工藤:そういった投資に関してはベトナムや他の東南アジア諸国においても堅調ですね。
蕪木:日系のVCなどもベトナムに積極的に投資しており、アドバイスを通してたがいの成長を目指しているようです。ベトナムにおいても、こういった広義のM&Aはますます盛んになってくると思います。また、東南アジアではGrabやGoToグループなどがライドシェアを皮切りにECプラットフォームやフィンテック企業をどんどん取り込む流れになっており、M&Aや各企業の拡大戦略においても無視できない存在になってきています。対象となる会社だけを見るのではなくグローバルな目線を持って投資戦略を考えることも必須になっています。
工藤:これからも人口ボーナスなどを背景に東南アジアのマーケットが伸びていくことは間違いないわけですから、M&Aや投資には確実に大きな可能性があります。ただ、それを成功に導くには買い手と売り手の双方にある種のリテラシーが必要であるように思います。
黄:日本企業にとって、そのあたりは実に大きな課題です。最近は韓国企業が日本企業を買収しようとする動きもあるわけですが、日本側に財務リテラシーがないために日本側に不利な状況で商談が進んでしまうことがしばしばあります。よくいわれることですが、日本企業や日本人は今後、しっかりと財務リテラシーを身につけていかなければ、グローバルビジネスのなかで生き残っていけなくなるのではないでしょうか。とくに中小企業はそのあたりをないがしろにしがちなので要注意です。
蕪木:日本の中小企業はたしかにM&Aが苦手なイメージがあります。
黄:財務リテラシーが低いと、経営者が感情や思い込みだけで突っ走ってしまいがちなのです。財務デューデリジェンスの結果を見れば一目でやめたほうがよいとわかるような案件でも、経営者の暴走を周囲が止められないといったことがありますから。

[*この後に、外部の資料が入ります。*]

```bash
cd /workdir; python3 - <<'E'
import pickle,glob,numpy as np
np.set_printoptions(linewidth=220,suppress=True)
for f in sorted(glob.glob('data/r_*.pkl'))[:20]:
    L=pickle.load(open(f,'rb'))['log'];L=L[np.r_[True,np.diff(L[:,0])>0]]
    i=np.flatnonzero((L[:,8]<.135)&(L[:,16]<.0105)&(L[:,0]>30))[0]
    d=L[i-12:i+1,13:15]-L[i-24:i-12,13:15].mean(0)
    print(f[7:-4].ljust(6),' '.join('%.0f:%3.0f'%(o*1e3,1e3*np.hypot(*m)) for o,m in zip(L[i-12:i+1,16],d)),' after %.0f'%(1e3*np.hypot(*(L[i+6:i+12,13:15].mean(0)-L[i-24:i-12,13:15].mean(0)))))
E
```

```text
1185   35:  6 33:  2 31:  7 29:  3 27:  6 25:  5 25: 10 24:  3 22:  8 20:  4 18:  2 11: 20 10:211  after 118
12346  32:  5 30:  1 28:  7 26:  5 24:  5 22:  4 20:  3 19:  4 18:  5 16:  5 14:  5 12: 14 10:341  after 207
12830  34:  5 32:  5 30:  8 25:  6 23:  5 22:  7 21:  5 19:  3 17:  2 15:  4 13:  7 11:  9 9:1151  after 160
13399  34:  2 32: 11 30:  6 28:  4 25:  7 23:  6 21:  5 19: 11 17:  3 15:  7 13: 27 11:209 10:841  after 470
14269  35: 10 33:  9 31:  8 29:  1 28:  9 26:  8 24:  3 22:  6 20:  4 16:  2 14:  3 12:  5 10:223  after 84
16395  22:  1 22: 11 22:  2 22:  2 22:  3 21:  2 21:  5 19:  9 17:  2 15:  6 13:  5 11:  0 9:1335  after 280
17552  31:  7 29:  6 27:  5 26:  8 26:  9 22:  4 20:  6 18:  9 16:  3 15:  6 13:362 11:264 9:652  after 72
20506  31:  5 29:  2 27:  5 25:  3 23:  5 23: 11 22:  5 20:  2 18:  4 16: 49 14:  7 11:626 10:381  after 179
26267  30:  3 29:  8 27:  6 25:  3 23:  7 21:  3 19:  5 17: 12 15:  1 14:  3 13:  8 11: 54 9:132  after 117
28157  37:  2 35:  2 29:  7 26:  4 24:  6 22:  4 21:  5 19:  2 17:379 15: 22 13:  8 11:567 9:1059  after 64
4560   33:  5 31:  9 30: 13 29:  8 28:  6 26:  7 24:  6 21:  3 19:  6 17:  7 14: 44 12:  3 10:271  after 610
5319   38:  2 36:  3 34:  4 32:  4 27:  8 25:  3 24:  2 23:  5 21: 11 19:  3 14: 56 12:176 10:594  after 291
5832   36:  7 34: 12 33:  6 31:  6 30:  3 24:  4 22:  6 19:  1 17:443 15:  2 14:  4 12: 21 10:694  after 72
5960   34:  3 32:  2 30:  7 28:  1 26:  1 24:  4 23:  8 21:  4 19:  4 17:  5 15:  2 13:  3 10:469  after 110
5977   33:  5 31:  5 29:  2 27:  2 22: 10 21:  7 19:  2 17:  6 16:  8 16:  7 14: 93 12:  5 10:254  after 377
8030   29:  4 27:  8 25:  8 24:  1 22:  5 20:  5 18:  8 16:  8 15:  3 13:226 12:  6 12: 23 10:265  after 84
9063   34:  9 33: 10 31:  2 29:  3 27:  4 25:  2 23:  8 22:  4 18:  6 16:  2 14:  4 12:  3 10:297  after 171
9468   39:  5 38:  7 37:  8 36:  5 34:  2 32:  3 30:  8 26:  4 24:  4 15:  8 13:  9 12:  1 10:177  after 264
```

大久保:財務リテラシーも重要な点ですが、そもそも戦略不在の会社が多く、M&Aの目的がはっきりしないディールが多いのも問題ですね。また、M&A検討開始までの意思決定に関して腰が重かったり、遅かったりする一方、一度投資検討に入ると実行ありきのスタンスになるのも日本企業に見られる傾向であるように思います。
工藤:ITにかぎらず、潜在的なニーズをとらえることができれば、まだまだM&Aにも大きな可能性があると思いますが、皆さんはどう思われますか。
蕪木:まさにその通りだと思います。たとえば、ファッションにしても日本にはないブランドでこれから人気が出そうなところをおさえることができれば、大ヒットする可能性があるはずです。もちろん、そのためにはシビアな選球眼が必要になりますが。
黄:ある韓国企業が国内のアウトドア需要を見据えて、世間でほとんど知られていないイタリアの老舗登山靴メーカーを買収し、ファッションの本場イタリアのアウトドアブランドと銘打って販売しはじめたところ、これが見事にヒットしました。今では登山靴だけでなくダウンジャケットなども製造し、韓国でもっとも売れているアウトドアブランドになっています。